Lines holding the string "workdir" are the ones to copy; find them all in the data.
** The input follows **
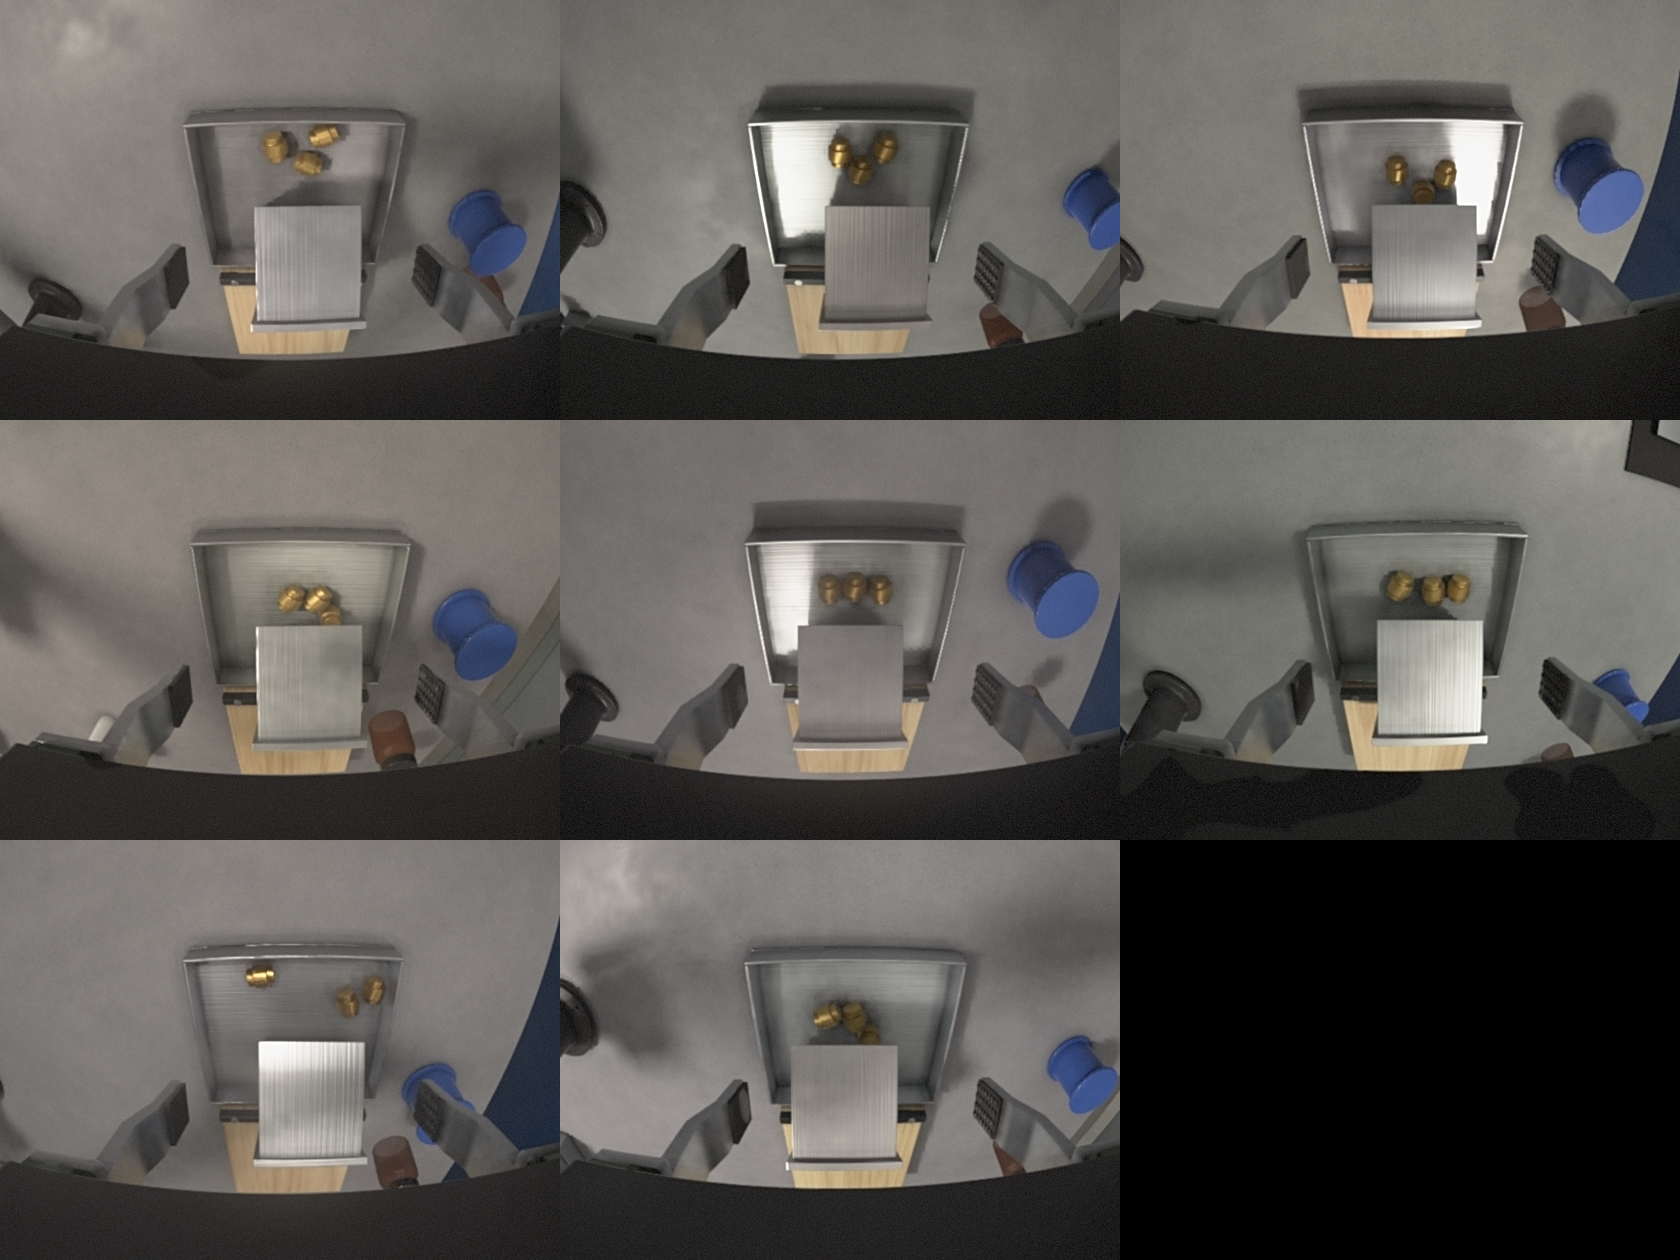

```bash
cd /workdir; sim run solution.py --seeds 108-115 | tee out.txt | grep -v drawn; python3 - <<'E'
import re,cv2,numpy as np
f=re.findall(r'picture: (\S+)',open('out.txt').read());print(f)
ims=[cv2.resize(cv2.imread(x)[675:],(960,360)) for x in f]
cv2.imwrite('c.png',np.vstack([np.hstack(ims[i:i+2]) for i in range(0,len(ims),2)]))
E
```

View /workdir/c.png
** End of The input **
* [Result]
cd /workdir; sim run solution.py --seeds 108-115 | tee out.txt | grep -v drawn; python3 - <<'E'
View /workdir/c.png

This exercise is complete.